Reputation: 7484
I have a UIView *buttonView filled with buttons. I need to update my list and re-populate my buttonView. I implemented:
if ([[self.buttonView.subviews objectAtIndex:i] isKindOfClass:[UIButon class]]
[[self.buttonView.subviews objectAtIndex:i] removeFromSuperview];
but it failed, it would not remove all the buttons (with my test with 8 buttons, it removed every other button :-?)
I then tried:
for(UIView *subview in self.buttonView.subviews)
{
if([subview isKindOfClass:[UIButton class]])
[subview removeFromSuperview];
}
and it worked perfectly.
Shouldn't both loops accomplish the same thing?
I'm guessing there is something I don't know about fast enumeration that would explain this?
Upvotes: 1
Views: 287
Reputation: 2471
Just like everybody else said your main problem is modifying a mutable array while iterating it. Instead you can find all the buttons that are subviews of your buttonView and make them perform removeFromSuperview.
id buttonClassTest = ^(UIView * subview, NSUInteger idx, BOOL *stop){
return [subview isKindOfClass:[UIButton class]];
};
NSIndexSet * indexes = [self.buttonView.subviews indexesOfObjectsPassingTest:buttonClassTest];
NSArray * buttons = [self.buttonView.subviews objectsAtIndexes:indexes];
[buttons makeObjectsPerformSelector:@selector(removeFromSuperview)];
Upvotes: 0
Reputation: 12613
I don't believe you're allowed to modify the collection you're enumerating, so be careful with that. It seems like it handles the changes just fine though, and it will get through every item (unlike the for loop).

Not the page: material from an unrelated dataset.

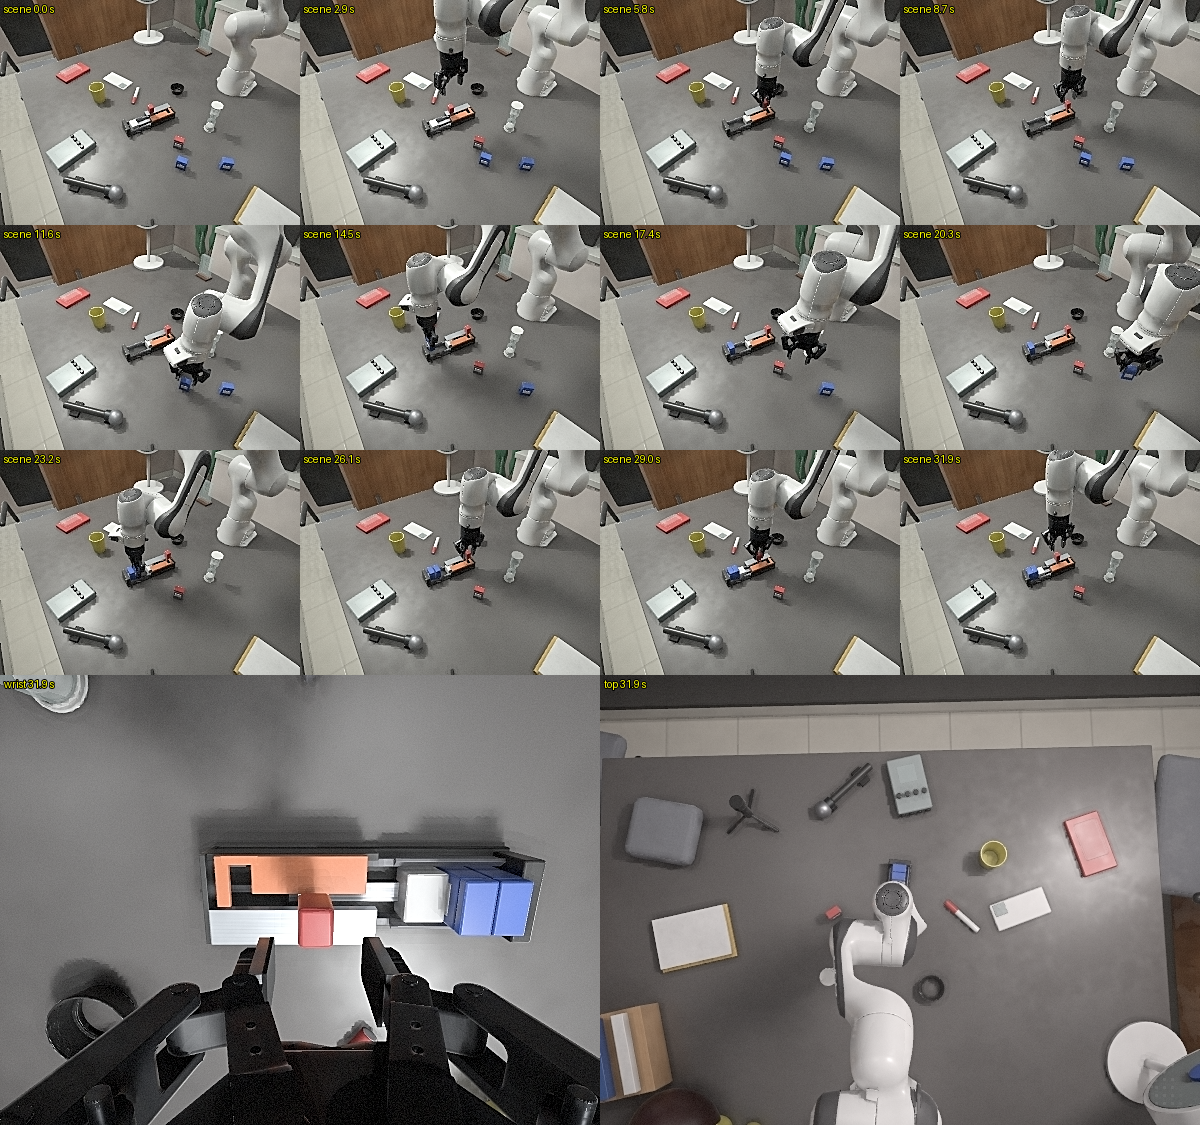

In the first case, it wouldn't work because once you remove index 0, something else becomes index 0, but you've moved on to index 1. You could fix it by decrementing your loop variable in the event that the remove succeeds, so that the loop increments it to its previous value:
if ([[self.buttonView.subviews objectAtIndex:i] isKindOfClass:[UIButton class]]) {
[[self.buttonView.subviews objectAtIndex:i] removeFromSuperview];
--i;
}
What happens with your for loop:
1,2,3,4,5,6,7,8
and remove first item (1)
2,3,4,5,6,7,8
and remove second item (3)
2,4,5,6,7,8
and remove third item (5)
2,4,6,7,8
and remove fourth item (7).
2,4,6,8
and you're on index 5, which is greater than length, so you're done.
Upvotes: 2
Reputation: 185671
Your fundamental problem is you're mutating a collection while iterating. If you really need to do this, you may want to consider iterating backwards (with a -reverseObjectEnumerator
or with an -enumerateObjectsWithOptions:usingBlock:
with the reverse option). Alternatively you can create a copy of the array before iterating over it.
The reason fast enumeration is working is likely due to the call to -subviews
returning some sort of constant copy of the subview array. This could actually be used in your first case just by calling -subviews
once and re-using the result, but this would introduce a dependency upon an implementation detail and I would strongly recommend avoiding it. If you need a constant copy of the array, you should make one yourself.
The quickest solution to fix case 1 would be:
NSArray *subviews = [NSArray arrayWithArray:self.buttonView.subviews];
// now enumerate using the subviews array directly instead of calling self.buttonView.subviews
For your fast-enumeration case, you may want to rewrite that as
for (UIView *subview in [NSArray arrayWithArray:self.buttonView.subviews]) {
// ...
}
A third option is switching to the block-based enumeration and going in reverse. This is actually going to be the most efficient choice if it's one you can make:
[self.buttonView.subviews enumerateObjectsWithOptions:NSEnumerationReverse usingBlock:^(UIView *subview, NSUInteger idx, BOOL *stop) {
if ([subview isKindOfClass:[UIButton class]]) {
[subview removeFromSuperview];
}
}];
Upvotes: 5
Reputation: 13947
Your for loop would have worked if you ran it in reverse (start at the highest index and loop while i > 0
). The way the for
loop is written, every time you remove an object, the indexes change. The way the enumeration is written, it's either safe to remove objects mid-enumeration or all the objects are returned up-front, which wouldn't leave any opportunity to skip any elements.